NEW YORK (Reuters) – Activist investor Third Point LLC is suing Campbell Soup Co (CPB.NOn Thursday, the Board of Soup and Snack Manufacturers claimed that investors misled the competence of their directors and the way they conducted a recent strategic review.
FILE PHOTO: Canned Campbell's tomato soup are seen in a supermarket shelf in Seattle, Washington, USA February 10, 2017. REUTERS / Chris Helgren / File Photo
The lawsuit is the latest in a fierce proxy contest in which multi-billion dollar investor Dan Loeb and his third-party hedge fund seek to replace Campbell's 12-member board of directors to appoint its own directors and fuel its growth.
In a lawsuit at the State Superior Court in Camden, New Jersey, Campbell's hometown, said Third Point, Campbell and his board "violate their fiduciary duty to Campbell shareholders by withholding key information for shareholders to assess, as with the Annual General Meeting vote meeting. "
It asked the court to prevent Campbell from holding its annual meeting on November 29 until the board corrected what Third Point called its false allegations.
Three heirs of the condensed soup inventor John Dorrance, who led the company a century ago, sit on the board and want to be re-elected. Together, they control 37 percent of Campbell's stock. Third Point has asked the court to postpone shareholders' votes to the board until the company corrects what the third point described as a misinformation by the board.
The lawsuit alleges that the company did not disclose any critical information about its directors, including Dorrance's grandchild Bennett Dorrance. She accused the company of not sufficiently explaining what Dorrance had to do with its business plans and investments, among other things.
Dorrance did not respond immediately to a telephone comment.
On Thursday, Campbell's Board Chairman had written a letter to investors stating that the proposed third-party directors were unable to oversee the company and that Third Point did not submit any new ideas or specific strategic plans have.

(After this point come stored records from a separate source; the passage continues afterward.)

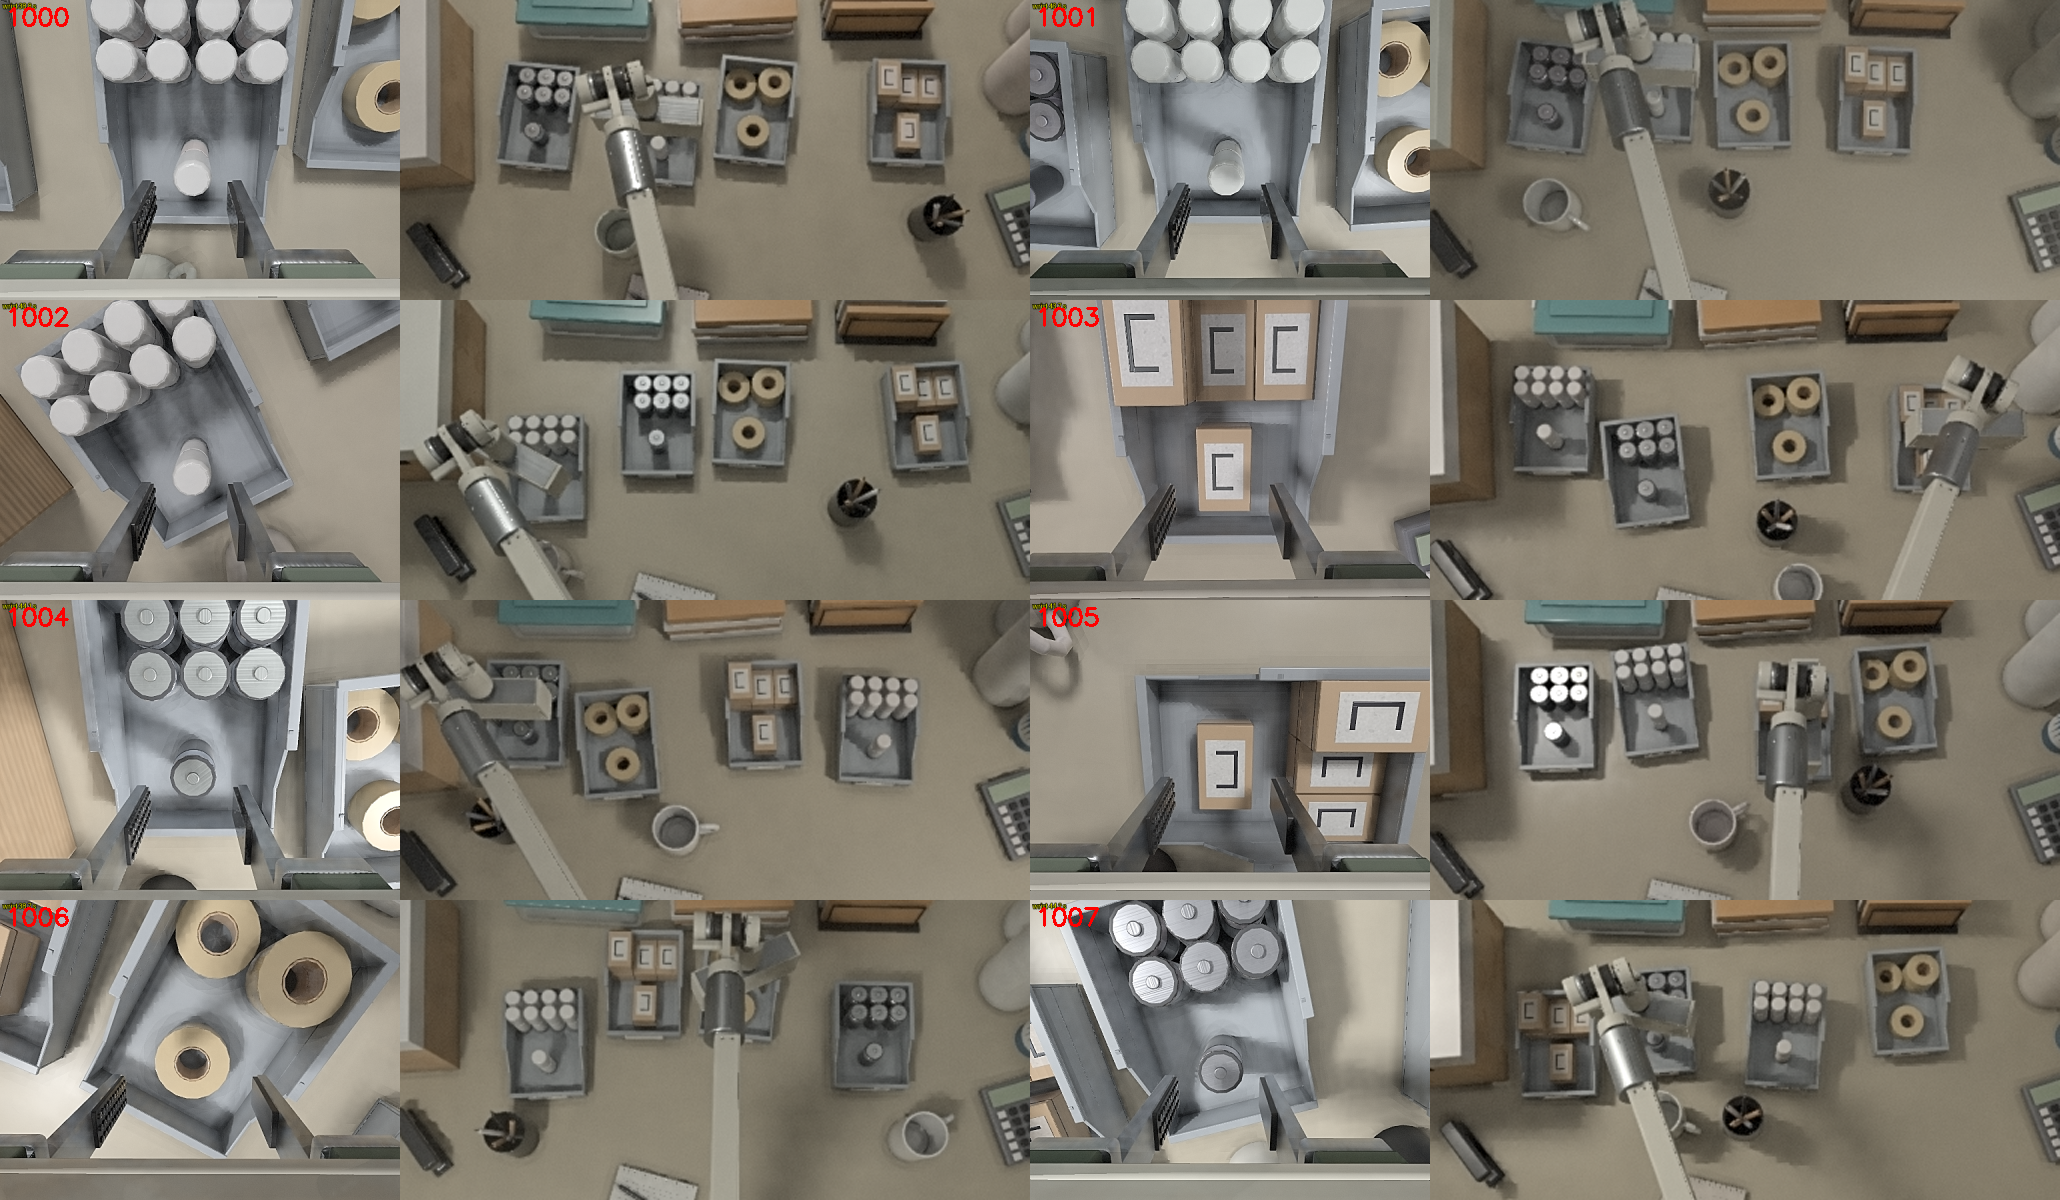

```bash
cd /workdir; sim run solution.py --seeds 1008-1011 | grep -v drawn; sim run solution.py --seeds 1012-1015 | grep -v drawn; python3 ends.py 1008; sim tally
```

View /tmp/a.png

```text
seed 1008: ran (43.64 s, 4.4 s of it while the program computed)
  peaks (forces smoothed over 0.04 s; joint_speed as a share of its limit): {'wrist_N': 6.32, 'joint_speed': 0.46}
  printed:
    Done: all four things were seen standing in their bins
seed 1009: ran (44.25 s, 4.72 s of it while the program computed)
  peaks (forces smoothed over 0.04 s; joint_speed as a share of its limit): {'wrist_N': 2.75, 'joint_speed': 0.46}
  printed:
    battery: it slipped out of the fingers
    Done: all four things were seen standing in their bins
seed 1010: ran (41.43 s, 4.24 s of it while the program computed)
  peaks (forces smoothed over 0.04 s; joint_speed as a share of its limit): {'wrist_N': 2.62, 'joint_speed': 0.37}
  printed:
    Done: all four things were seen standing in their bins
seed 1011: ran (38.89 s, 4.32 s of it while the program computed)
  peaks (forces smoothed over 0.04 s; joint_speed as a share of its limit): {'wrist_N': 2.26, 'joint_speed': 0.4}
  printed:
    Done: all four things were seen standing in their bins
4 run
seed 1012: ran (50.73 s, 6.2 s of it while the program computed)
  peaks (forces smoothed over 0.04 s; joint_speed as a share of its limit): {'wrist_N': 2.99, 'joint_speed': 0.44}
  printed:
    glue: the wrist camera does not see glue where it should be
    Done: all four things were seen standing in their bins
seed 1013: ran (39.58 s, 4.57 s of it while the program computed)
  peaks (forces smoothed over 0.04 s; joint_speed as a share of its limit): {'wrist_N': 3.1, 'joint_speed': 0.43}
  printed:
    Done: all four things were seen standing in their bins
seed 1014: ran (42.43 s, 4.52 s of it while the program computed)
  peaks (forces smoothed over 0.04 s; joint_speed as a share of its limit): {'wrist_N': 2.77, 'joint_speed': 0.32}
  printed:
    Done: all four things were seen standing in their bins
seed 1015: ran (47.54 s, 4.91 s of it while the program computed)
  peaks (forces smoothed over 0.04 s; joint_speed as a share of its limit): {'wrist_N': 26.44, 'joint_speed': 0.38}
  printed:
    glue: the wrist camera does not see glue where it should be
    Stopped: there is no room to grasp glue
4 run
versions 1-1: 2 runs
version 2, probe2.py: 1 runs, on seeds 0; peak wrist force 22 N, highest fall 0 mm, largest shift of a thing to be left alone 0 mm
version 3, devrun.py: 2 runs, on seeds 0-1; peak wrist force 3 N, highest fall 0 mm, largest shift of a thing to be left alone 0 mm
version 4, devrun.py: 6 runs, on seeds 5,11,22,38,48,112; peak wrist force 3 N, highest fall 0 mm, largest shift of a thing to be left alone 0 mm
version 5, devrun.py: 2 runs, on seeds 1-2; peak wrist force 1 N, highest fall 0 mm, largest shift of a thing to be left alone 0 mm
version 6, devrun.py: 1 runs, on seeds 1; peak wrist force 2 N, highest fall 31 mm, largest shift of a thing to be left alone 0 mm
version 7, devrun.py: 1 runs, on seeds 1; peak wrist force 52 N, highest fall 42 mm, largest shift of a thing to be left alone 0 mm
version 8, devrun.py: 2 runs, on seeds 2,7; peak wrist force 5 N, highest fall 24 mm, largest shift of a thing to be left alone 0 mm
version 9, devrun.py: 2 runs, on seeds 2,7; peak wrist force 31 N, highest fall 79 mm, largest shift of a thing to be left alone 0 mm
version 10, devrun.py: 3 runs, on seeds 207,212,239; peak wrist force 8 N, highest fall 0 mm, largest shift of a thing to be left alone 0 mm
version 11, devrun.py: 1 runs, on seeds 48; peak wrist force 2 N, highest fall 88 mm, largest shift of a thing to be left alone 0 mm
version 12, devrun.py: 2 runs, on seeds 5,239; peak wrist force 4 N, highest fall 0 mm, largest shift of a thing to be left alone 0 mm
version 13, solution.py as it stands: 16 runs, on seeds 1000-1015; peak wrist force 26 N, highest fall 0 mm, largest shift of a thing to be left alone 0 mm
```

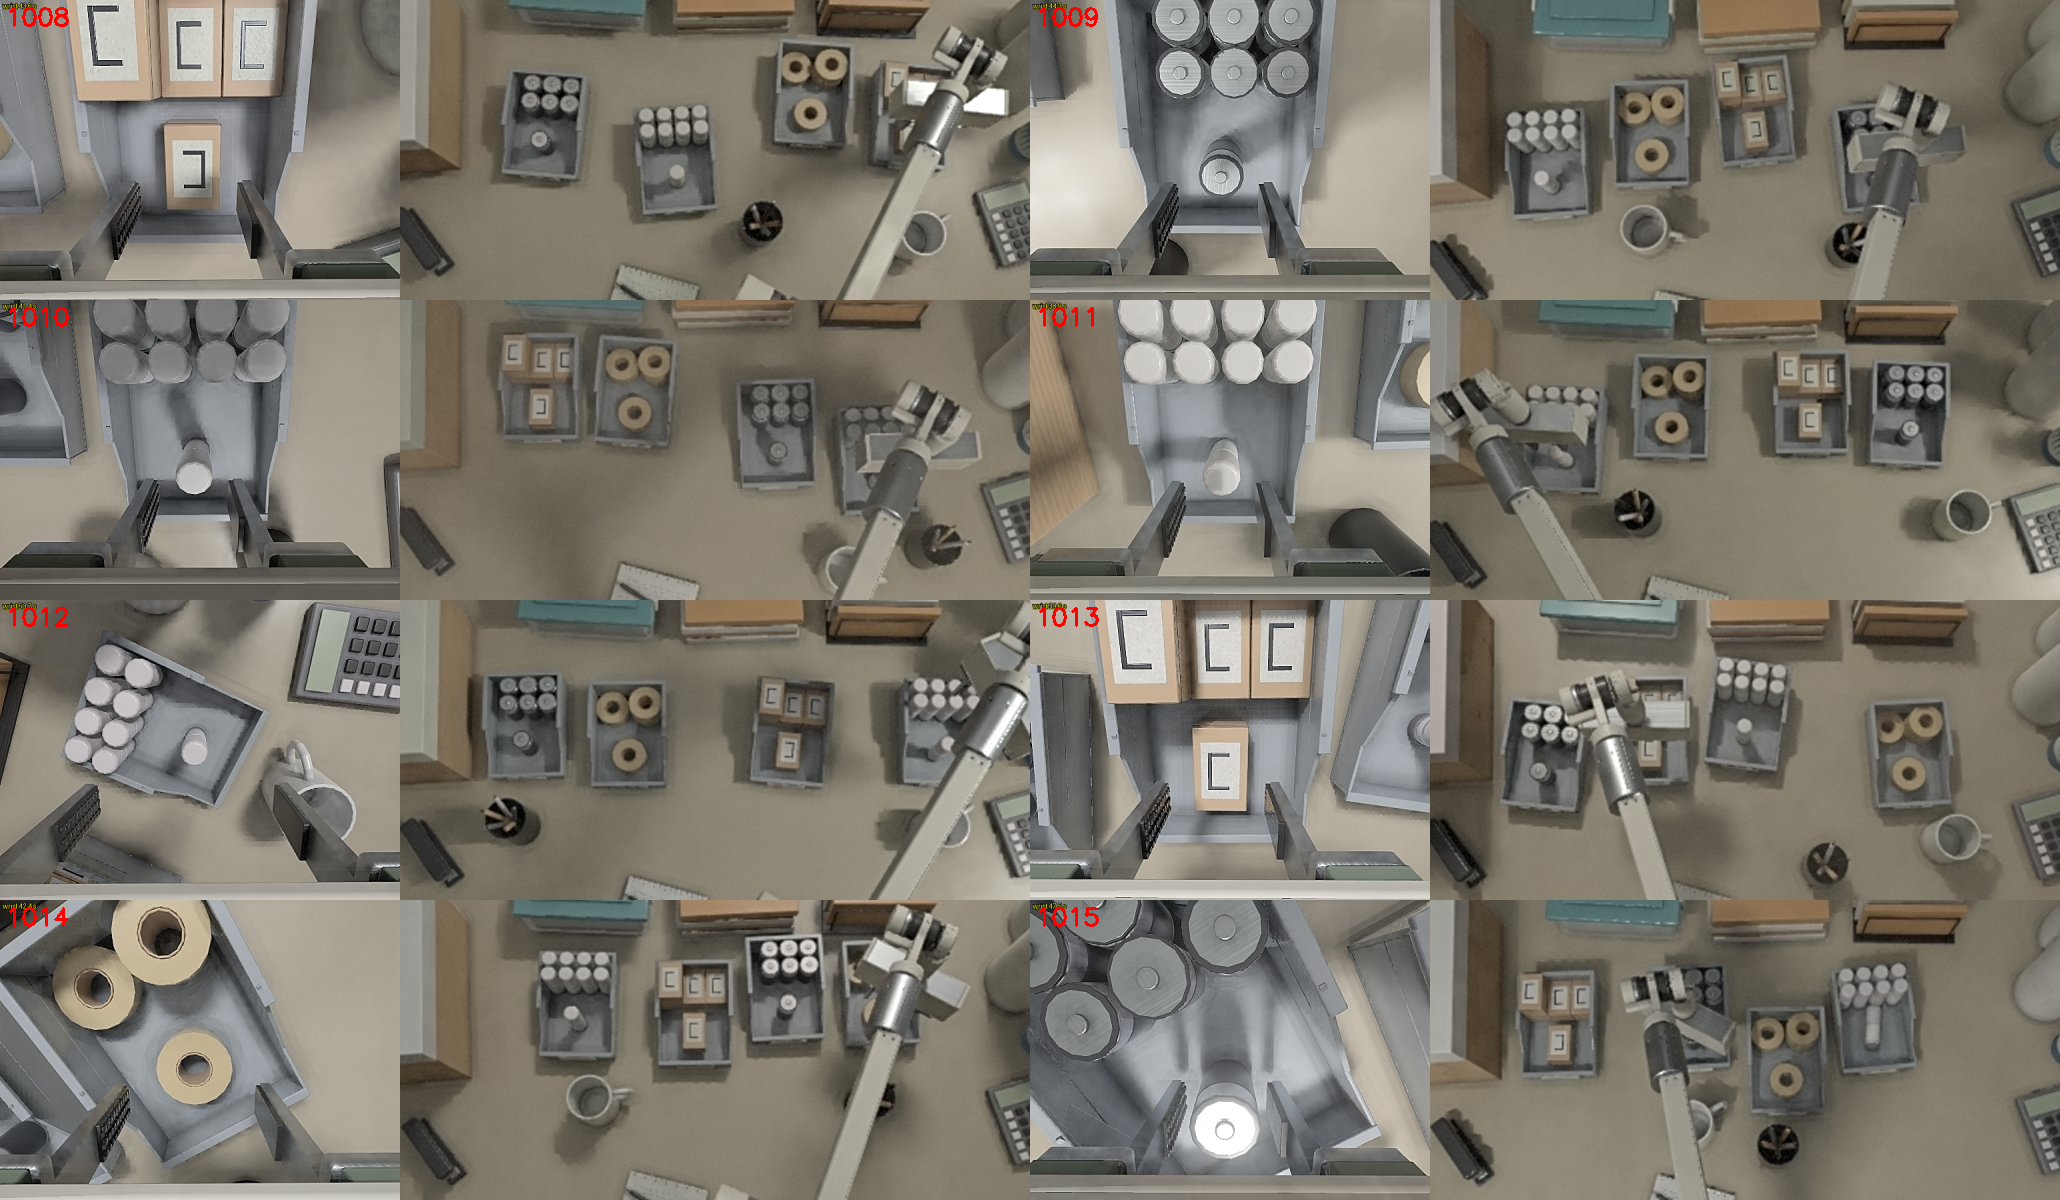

"Third Point has, at best, a superficial understanding of the food industry and the company, as demonstrated by its non-substantive plan with platitudes and buzzwords in the business world," the letter said.
Such lawsuits are not uncommon in proxy battles, as both sides seek every advantage. Third point said in the lawsuit that it needs the court's help to hold a "meaningful proxy contest" and for investors to make fully informed decisions.
Third point says in its lawsuit that shareholders do not have enough information to evaluate the company's strategic plans, which include selling some departments and finding a permanent CEO to replace Denise Morrison, who left in May.
"Without further information about its strategic plan, which the Board has withheld and which shareholders are unaware of without further disclosure, the November 29 election will be a farce," it said in the lawsuit.
Third point also said that investors are in the dark about the new CEO selection process.